Build period: 1996 to 2008
Designer: Rolf Eliasson
Berths: 4 or 5 (permanent)
Hull type: Semi-displacement
RCD category: B for 8
Length overall: 11.5m (37ft 8in)
Beam: 3.6m (11ft 9in)
Draught: 0.9m (3ft 0in)
Displacement: 6.8 tonnes (light – model dependent)
Fuel capacity: 755 litres (166 gal)
Water capacity: 430 litres (95 gal)
Cruising range: Approx. 200 miles with a 20% reserve depending on engines
Performance: 20–26 knots depending on engines
Current values: From £70,000
Points to Consider
The 380 Commander had more substantial radar mast stays than the 370 for a good reason: the earlier 370 suffered from flexing in the mast, causing cracking in its GRP mounting if the boat had had quite a bit of heavy-weather use.
Many of them will be powered by twin 230hp Volvo KAMD43s. Though these mechanically injected engines are around 25 years old, if used and serviced frequently they are still pretty trusty. However, service history is crucial, as things like cylinder head gaskets and exhaust manifolds were problematic, and valve clearance checks/adjustments are needed every 200 hours. A boat with plenty of regular hours clocked up each year will almost certainly be more reliable than a boat that has spent a lot of time forgotten. Servicing costs will be around £700 an engine for a full service.
The older boats are at the bottom of the depreciation curve so represent good value for money considering this boat’s durability.
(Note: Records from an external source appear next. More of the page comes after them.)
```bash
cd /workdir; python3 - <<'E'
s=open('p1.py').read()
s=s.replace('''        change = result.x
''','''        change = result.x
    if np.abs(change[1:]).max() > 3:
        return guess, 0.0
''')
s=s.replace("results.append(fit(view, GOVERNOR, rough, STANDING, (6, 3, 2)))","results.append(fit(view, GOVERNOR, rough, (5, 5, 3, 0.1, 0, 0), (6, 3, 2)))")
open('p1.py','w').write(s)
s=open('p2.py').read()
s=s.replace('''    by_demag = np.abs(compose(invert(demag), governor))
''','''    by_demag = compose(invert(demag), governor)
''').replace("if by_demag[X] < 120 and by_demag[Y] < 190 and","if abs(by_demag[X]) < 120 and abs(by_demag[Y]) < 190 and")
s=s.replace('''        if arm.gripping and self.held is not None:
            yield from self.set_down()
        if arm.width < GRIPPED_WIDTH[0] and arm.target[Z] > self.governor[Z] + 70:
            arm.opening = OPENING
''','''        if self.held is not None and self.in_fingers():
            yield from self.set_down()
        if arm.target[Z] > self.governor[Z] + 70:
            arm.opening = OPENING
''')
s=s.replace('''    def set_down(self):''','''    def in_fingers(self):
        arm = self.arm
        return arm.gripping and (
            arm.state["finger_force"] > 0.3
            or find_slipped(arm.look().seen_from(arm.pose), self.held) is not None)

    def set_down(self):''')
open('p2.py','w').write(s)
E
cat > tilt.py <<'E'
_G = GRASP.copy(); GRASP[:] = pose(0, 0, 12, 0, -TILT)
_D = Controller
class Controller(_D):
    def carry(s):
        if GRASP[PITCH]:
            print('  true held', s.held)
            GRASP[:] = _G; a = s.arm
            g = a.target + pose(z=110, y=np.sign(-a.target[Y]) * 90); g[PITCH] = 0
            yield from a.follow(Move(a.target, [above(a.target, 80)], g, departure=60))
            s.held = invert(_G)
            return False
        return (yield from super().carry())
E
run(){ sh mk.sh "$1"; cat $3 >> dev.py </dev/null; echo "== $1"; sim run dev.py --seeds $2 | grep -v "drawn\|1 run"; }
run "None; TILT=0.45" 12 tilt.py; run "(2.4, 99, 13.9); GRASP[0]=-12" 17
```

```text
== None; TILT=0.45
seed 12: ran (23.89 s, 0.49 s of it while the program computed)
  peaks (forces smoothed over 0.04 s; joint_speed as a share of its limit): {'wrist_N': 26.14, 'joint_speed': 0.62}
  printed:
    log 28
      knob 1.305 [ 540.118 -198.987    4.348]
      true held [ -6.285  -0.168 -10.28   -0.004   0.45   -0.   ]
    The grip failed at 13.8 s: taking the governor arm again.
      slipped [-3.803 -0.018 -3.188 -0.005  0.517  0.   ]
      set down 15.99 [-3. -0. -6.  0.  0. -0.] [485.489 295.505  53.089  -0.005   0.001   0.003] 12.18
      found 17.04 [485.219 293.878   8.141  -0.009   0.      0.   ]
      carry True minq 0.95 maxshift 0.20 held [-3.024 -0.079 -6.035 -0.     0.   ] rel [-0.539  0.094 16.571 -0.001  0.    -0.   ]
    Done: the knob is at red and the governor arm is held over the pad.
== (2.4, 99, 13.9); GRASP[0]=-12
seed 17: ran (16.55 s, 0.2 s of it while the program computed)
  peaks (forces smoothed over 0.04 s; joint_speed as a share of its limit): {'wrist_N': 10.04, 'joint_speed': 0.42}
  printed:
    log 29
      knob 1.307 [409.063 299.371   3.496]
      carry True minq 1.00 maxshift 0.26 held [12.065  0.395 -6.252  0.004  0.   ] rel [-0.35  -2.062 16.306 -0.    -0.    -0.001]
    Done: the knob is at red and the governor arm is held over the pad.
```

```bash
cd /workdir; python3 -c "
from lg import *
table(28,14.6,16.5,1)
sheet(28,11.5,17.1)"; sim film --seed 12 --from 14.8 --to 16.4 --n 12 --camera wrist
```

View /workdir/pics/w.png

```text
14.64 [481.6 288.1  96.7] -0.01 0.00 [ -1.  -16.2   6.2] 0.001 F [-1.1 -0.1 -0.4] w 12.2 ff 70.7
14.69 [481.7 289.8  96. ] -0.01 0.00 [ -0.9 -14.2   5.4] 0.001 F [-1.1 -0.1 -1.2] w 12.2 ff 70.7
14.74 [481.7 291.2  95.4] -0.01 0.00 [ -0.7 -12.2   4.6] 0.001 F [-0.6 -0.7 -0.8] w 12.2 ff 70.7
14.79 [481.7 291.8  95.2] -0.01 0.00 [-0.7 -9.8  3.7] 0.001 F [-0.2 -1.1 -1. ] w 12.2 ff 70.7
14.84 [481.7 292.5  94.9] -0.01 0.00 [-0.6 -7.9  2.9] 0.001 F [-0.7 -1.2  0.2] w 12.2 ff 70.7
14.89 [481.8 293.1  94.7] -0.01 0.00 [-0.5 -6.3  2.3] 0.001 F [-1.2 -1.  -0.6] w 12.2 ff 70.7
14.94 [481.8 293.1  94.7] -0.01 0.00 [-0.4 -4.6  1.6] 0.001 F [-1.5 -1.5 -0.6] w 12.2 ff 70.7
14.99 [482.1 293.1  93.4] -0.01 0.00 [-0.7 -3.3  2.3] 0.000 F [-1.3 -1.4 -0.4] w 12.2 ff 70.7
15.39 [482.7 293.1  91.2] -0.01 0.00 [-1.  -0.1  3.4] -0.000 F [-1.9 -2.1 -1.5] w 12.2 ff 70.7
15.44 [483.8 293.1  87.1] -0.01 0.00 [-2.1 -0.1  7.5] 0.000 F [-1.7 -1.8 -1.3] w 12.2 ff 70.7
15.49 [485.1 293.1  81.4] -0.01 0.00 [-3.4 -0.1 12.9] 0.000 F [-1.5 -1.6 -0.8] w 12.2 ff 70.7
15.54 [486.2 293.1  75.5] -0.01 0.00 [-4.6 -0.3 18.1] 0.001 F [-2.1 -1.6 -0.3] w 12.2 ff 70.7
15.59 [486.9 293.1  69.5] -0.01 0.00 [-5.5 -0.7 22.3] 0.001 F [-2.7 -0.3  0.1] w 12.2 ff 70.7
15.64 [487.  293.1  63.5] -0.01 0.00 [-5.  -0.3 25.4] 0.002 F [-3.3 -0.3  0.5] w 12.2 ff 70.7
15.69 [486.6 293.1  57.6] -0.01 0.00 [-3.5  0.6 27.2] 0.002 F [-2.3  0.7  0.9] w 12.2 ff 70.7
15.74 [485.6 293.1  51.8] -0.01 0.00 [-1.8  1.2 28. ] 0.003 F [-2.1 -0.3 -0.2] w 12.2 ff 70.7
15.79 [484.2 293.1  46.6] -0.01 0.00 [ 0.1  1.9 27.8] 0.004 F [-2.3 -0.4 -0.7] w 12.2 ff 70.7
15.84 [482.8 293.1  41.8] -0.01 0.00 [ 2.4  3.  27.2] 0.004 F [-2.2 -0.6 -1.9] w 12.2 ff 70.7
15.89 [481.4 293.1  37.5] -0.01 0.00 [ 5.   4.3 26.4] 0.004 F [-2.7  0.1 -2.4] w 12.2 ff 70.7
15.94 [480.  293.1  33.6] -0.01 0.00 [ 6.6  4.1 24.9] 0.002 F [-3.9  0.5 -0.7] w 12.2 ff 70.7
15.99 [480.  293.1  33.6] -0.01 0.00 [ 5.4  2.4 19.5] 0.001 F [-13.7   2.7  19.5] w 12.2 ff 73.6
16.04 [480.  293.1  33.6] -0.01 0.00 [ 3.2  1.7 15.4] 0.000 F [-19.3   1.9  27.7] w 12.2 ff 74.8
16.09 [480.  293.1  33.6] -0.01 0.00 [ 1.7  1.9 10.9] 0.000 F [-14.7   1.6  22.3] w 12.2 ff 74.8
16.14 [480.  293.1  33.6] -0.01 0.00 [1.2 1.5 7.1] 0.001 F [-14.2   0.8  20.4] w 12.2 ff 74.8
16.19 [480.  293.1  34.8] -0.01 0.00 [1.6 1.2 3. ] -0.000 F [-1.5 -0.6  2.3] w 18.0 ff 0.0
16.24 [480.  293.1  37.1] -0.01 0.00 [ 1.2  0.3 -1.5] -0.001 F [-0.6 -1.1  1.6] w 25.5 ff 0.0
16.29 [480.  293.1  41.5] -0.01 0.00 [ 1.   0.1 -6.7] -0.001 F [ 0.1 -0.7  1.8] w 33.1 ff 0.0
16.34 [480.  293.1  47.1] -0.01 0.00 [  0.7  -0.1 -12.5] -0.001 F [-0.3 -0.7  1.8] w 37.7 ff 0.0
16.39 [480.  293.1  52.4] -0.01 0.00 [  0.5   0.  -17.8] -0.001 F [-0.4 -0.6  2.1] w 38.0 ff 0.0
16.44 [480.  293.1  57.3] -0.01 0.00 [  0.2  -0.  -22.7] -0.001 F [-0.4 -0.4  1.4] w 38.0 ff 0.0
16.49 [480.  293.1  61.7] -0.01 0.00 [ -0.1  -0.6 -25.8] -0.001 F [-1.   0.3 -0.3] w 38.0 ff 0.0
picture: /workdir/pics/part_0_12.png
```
You will lose more money in maintenance than you will in the boat’s value.
Build quality/fit & finish
These boats are beautifully built and strongly constructed. Like all Scandinavian boats they always look half their age, so do not be put off buying an older boat – providing it checks out OK.
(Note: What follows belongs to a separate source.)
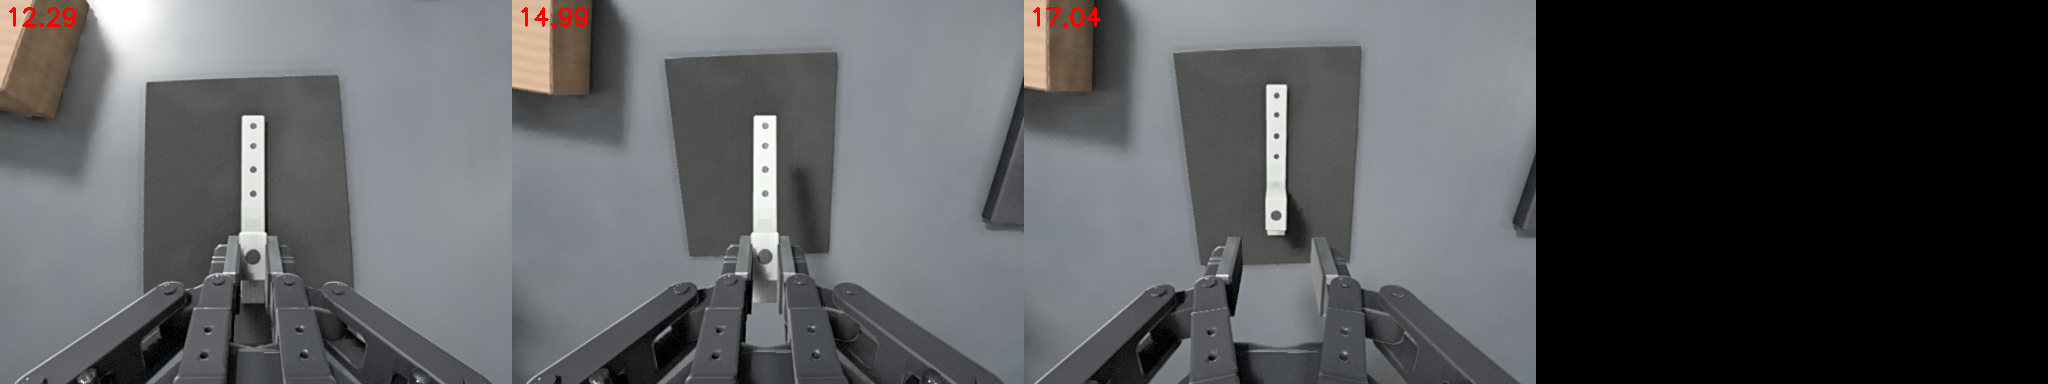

The port-side seacock is a hard one to get to, so it could have spent much of its life left open. It’s worth checking this operates as it should, and shuts correctly.
2002 price: £125,000 (VAT paid)
The well-equipped 380 Coupé in this article is ashore in Lymington, and is a great example of how well these boats retain their condition. Her unmarked blue gelcoat is testament to having had a well-cared-for life. She is powered by twin 230hp Volvo KAMD43s with shaft razors, and also has a bow thruster. The electronics comprise a chartplotter, VHF DSC, radar, and Hi-Fi with iPod connection, and there is also a remote-controlled spotlight. Equipped for long periods aboard, she has heating and saloon window blinds. Externally she has extensive teak decking, including the side decks and the cockpit. Internally she has been re-upholstered throughout, which is evident the moment you step aboard.
Looking through my records, it appears that I have surveyed some of the Nimbus 38 Commanders but not the Coupé. However, I would not expect there to be any significant difference in how they fare in a survey. There is nothing that could be described as extreme in the 38 Commander, and I found no dramas when I read through the reports I have written. There’s a long history of boatbuilding at Nimbus and I find that their range is built to a consistently high level of quality in the mouldings, engineering and systems. In fact, during my surveys I always recognise the fit-out of their boats to be very ‘Nimbus distinctive’. As a fairly conservative design, they seem to attract owners who are good at sticking with the service intervals and make a fine job of looking after their boats, and this is, of course, very significant when you are buying second-hand.